Hug, hug, hug! So sorry you're still feeling down!
Maybe once the school year is over you can breathe out and relax into some semblance of normal with Bubba back. A couple of fun date nights, crank up some tasty music, and maybe things will start to fall into perspective.
If not, the check-up option may be worth a shot. It couldn't hurt, and maybe it could help. Hang in there! We're all pulling for you!
(Oooo -- the word verification letters I just had to type in were "ynaht". Get it? Why not?? What are the odds of that?!)
i hate that you're feeling so blue. and hope that you figure out something that makes you feel more purposeful. lucky you that bubba is now home for a good, long while. his support and presence will help a great deal.
any chance you can take a vacation? a spa day might help you feel rested and well-fed, pampered.
enjoy your spidey date!
I'm glad to hear he's back & hopefully things will get back to normal soon!
Yeah, living in the blue island in the middle of all the red is depressing at times. Though I could never leave the south. That would really depress me!
Hopefully the return of Bubba will help get you back into a more "regular" routine. And, because I have been there myself, I always feel compelled to say that if it doesn't go away, don't be afraid to visit your doc for assistance.
Have fun on your date night! I can relate to much of this post, even though I don't have a kid and my husband isn't out of town. Hang in there!
Sometimes it helps to do some navel-gazing- just getting it out in some tangible way can be a relief. Anyway, been there, done that. Obviously, farmer-husband doesn't go out of town but during spring and fall it feels like being a single parent- except I still do his laundry and make lunches for him. Gone before we get up, home after we are in bed, and if there's some kind of problem - well, it's my problem. (aside from dire emergencies) Add to that a bunch of running around and I'd end up in a real funk, too, especially when I had three little kids. Eating and sleeping better will help. And knitting dishcloths can't hurt! And I'm sure a date with Bubba and Spidy will help. Hang in there!
Oh lla, I'm sending lots of big hugs your way!!! I've missed you ;-)
I've been there, and it sucks. Six weeks of therapy and I was back to "normal," but I know I could easily slide back into it. I hope you get pampered on Mother's Day--maybe that will help.
You should never minimize your feelings/the doldrums/ennui (love that word) just because other people in the world have 'bigger problems' than you. Your feelings are your feelings. I don't mean to sound all "psychotherapist-y" on you (since I have no background in it!! lol). But don't minimize how you're feeling. It'd be one thing if you were the type of person who was like this all the time...but I get sense that you're not like this all the time, and that you're not one dramatize things...so feel what you're feeling...work on what you can work on...but most of all, know that you're not the only out there who is going or has gone through periods like this. Take comfort in that.

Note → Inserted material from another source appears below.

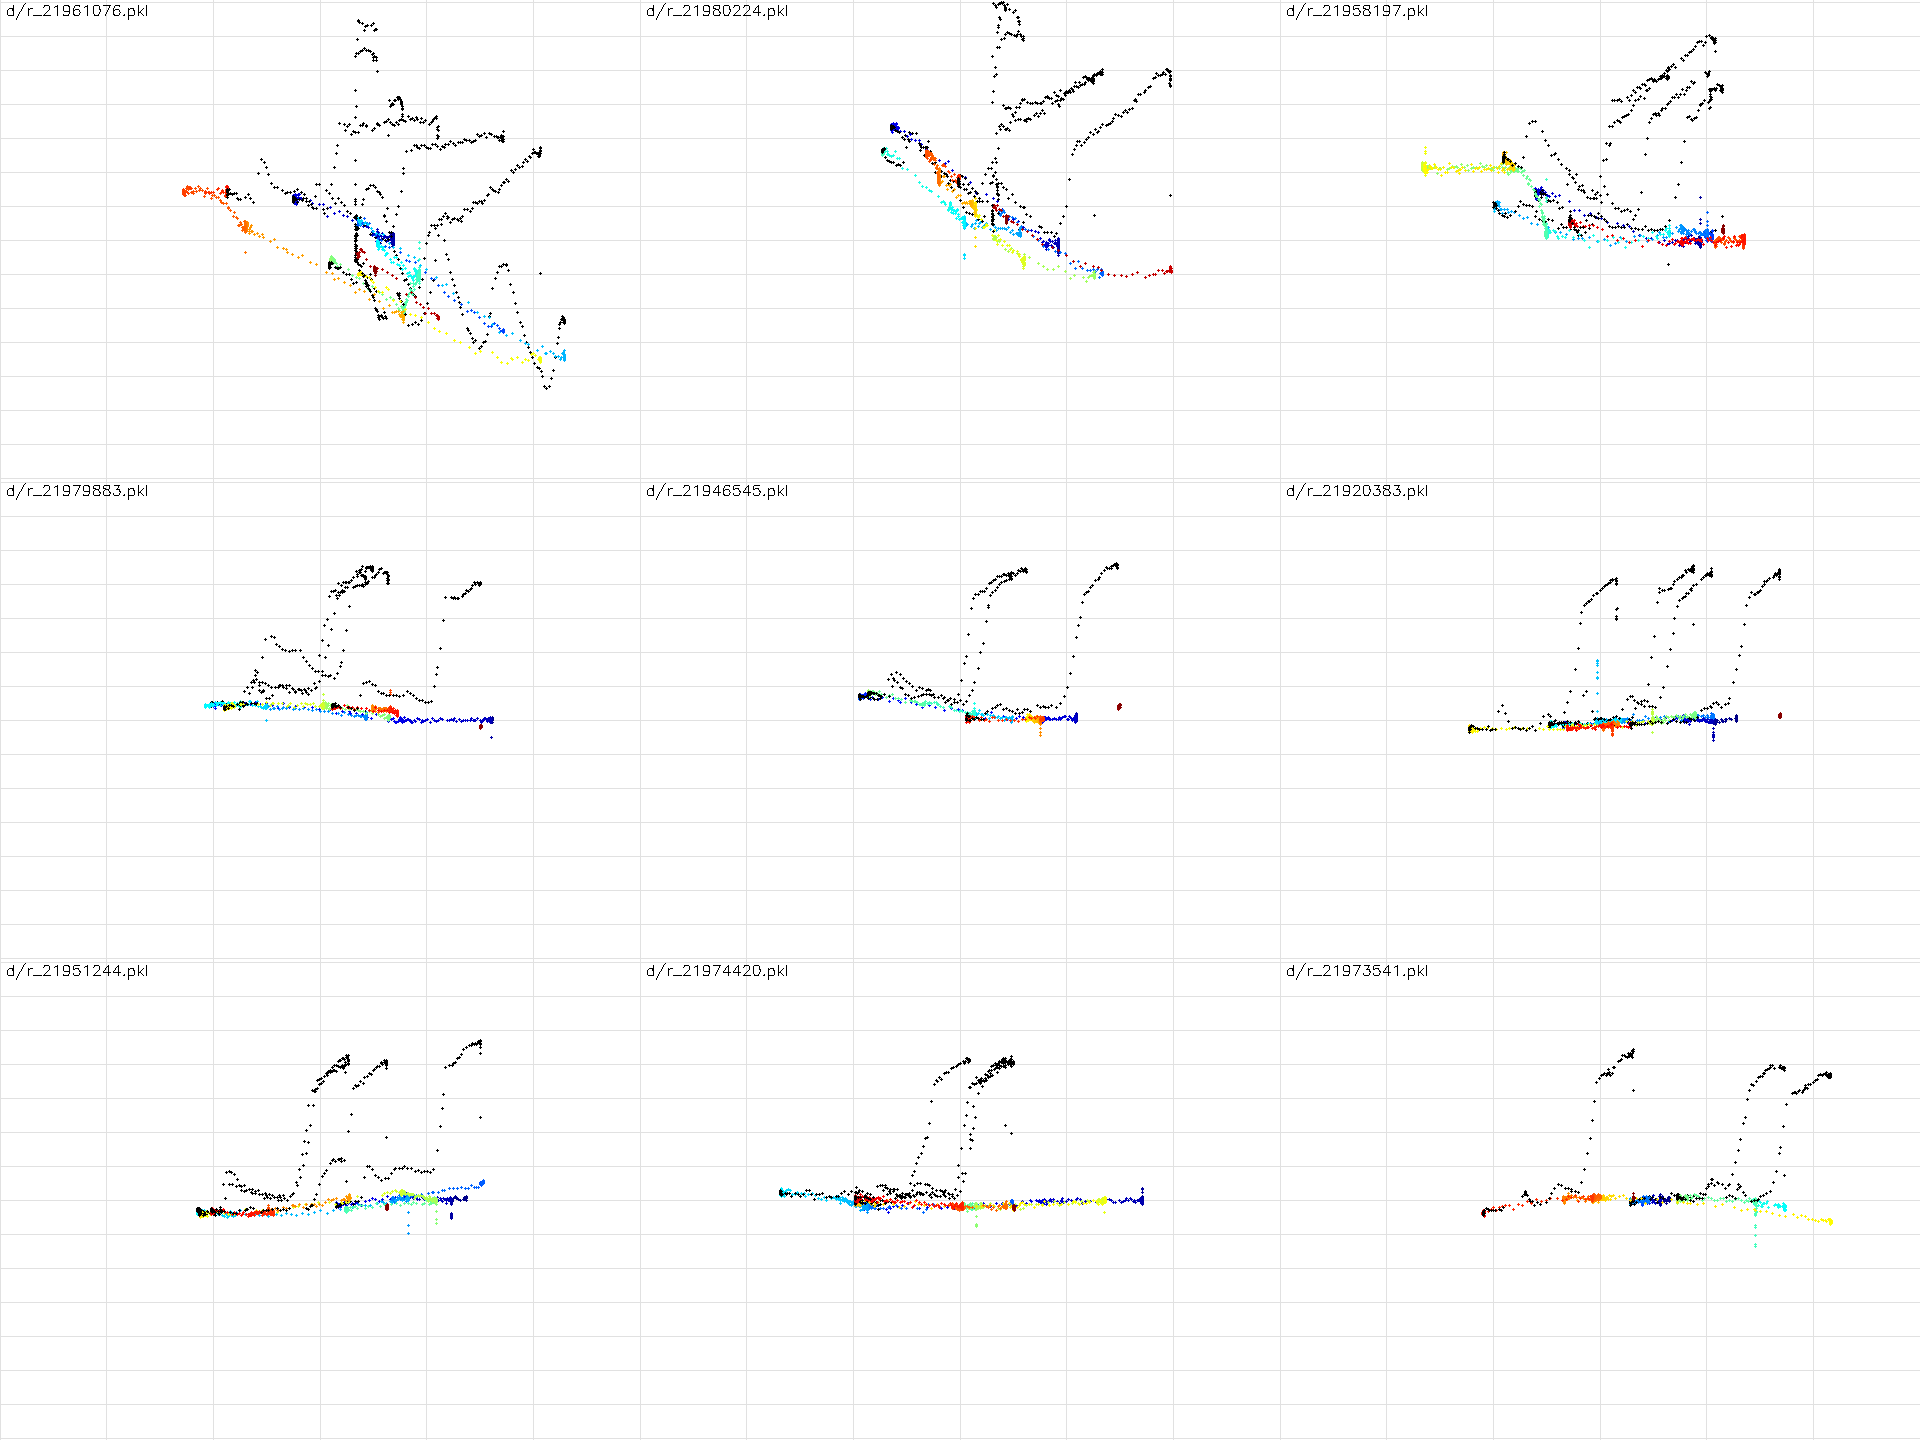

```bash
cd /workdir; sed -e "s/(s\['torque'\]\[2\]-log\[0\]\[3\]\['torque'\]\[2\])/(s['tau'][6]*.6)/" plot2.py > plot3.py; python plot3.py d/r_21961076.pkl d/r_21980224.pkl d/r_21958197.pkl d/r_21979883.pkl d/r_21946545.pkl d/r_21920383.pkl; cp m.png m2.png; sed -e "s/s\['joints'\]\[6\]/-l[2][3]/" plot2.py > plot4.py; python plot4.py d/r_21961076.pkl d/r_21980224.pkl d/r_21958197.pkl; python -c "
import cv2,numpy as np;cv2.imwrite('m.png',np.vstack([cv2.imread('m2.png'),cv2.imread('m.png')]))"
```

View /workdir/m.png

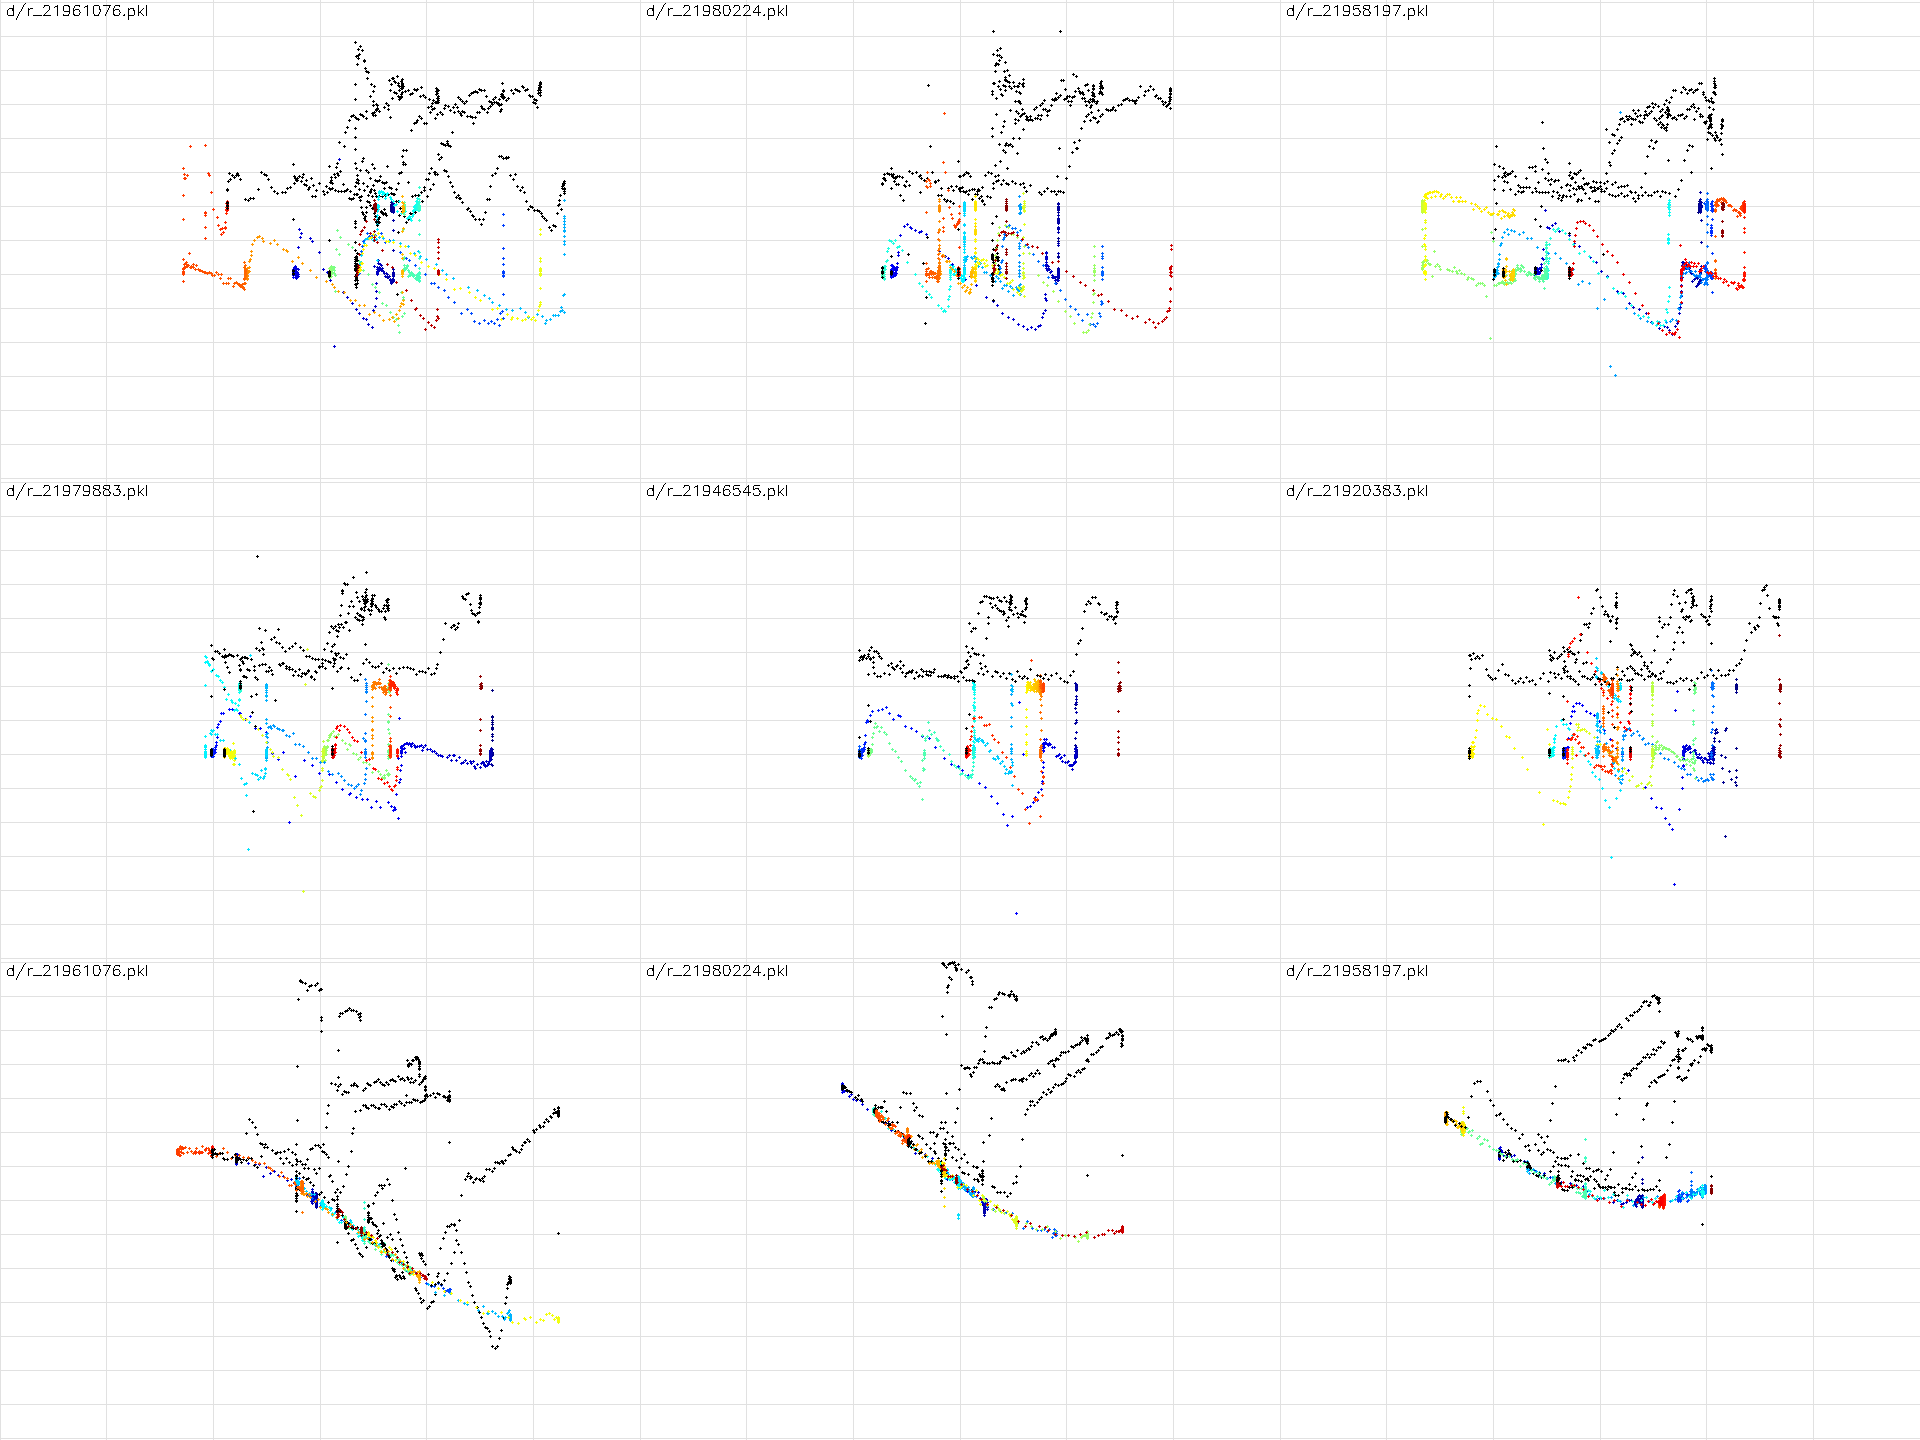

I'm glad your honey is back. I hope you have a wonderful date together.
XOXO
I hope your date was wonderful! It sucks to be down, but it sounds like things are going to start looking up a bit for you. Being apart really is hard isn't it! Glad Bubba is back for you.
yay! reclaim yer man!
not so yay burning yourself. If it's any consolation i burn myself witht heiron all the damn time. With making the pouches i do a lot of pressing and sometimes i JUST PUT the iron on my hand...DOH! Then i blister and pop..so gross.
this latest episode would be me ramming a sewig pin thru my entire fingertip saturday. It bled in 2 places where it went in and came out and there was .5 inch of space betweent he two...ewww. And don't let me near the rotary cutter, last july i sliced my fingertip off..literally my fingertip was slanty for a month. not cool.
i feel yer pain.
i hope you can cheer up...no more debbie downer!